Basic state Retirement Pension
It is a very common misconception that everyone is entitled to a full retirement pension from the government. The truth of the matter is that you build up rights to the basic State Pension over the course of your working life. The amount of pension you receive ultimately depends on the number of qualifying years you have worked. As an individual, you can’t refuse to contribute towards the State Pension.

If you are a man you need 44 qualifying years to get a full basic state Retirement Pension. If you are a woman who will reach age 60 before 2010, you need 39 qualifying years. However, when the state pension age becomes 65 for men and women (this is being gradually introduced from 2010 and will be in place by 2020), the number of qualifying years that a woman needs will increase to 44 years.

Some people do not get a full (100 per cent) basic state Retirement Pension because they have not paid enough contributions. They may only have worked for a few years, or they may have had earnings below a certain level (the lower earnings limit).
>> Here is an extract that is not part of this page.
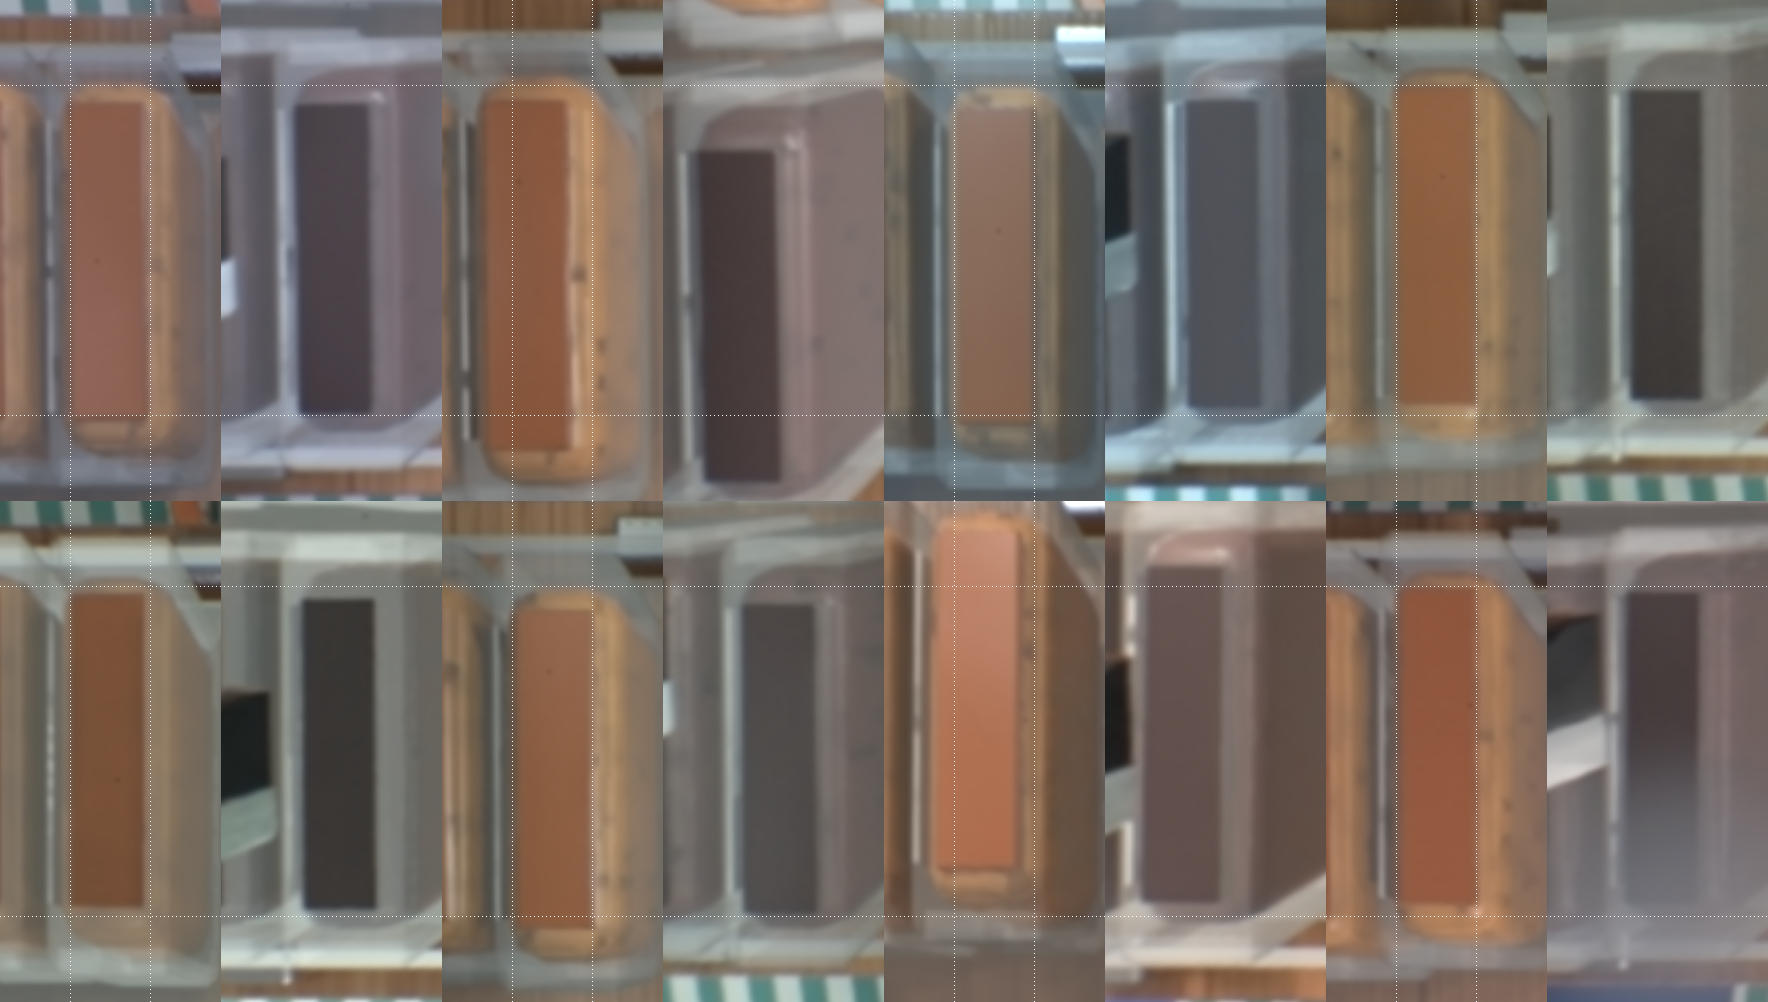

Married women who have chosen to pay a lower rate of National Insurance contributions will not have built up any more basic state Retirement Pension from the time that they chose to pay the lower rate.

The Government believes that the best way for you to have a secure retirement is to use the basic state Retirement Pension as a start. If you want to increase your pension for when you retire, you need to think about the best additional or second pension option for you.

 

Pensions for the self-employed
If you are self-employed, it is especially important that you think carefully about how to provide for your retirement. You’re not included in the additional state pension scheme (currently SERPS) and you have no employer to provide you with an occupational scheme. You can join a personal pension scheme and you can also join a stakeholder pension scheme.

There are many personal pension products available, but you need to get all the facts first. For example, you should ask what would happen if you couldn’t keep up payments, and if it would be better to pay in lump sums and less often.

 

Other state support
The Government offers a range of benefits to provide extra support to pensioners. In particular, the Government’s Minimum Income Guarantee (MIG), paid through Income Support, tops up the incomes of those pensioners who have little else to live on. Pensioners can also get help towards their housing costs, their council tax and the extra cost of  any disability.

The Government has set out proposals for developing a Pension Credit. This will need new legislation. This Credit will be designed to give extra help to pensioners with modest savings who have worked hard to provide for themselves.

 

Second pensions
You can build up a second pension (in addition to your basic state Pension) through the State, or by a private arrangement of some kind.

State Pension

  •       The additional state pension, currently called the State Earnings-Related Pension Scheme (SERPS), is based on your record of National Insurance contributions and your level of earnings as an employee. The Government plans to reform SERPS in 2002 so that it provides a more generous additional state pension for low and moderate earners, and certain carers and people with a long-term illness or disability whose working lives have been interrupted or shortened. This will be called the State Second Pension.

 

Private pensions
There are a number of different private pension options for you to consider.

  •       Occupational pensions - set up by employers for their employees.

  •       Personal pensions - you usually get these from financial services companies, such as insurance companies, banks, investment companies or building societies.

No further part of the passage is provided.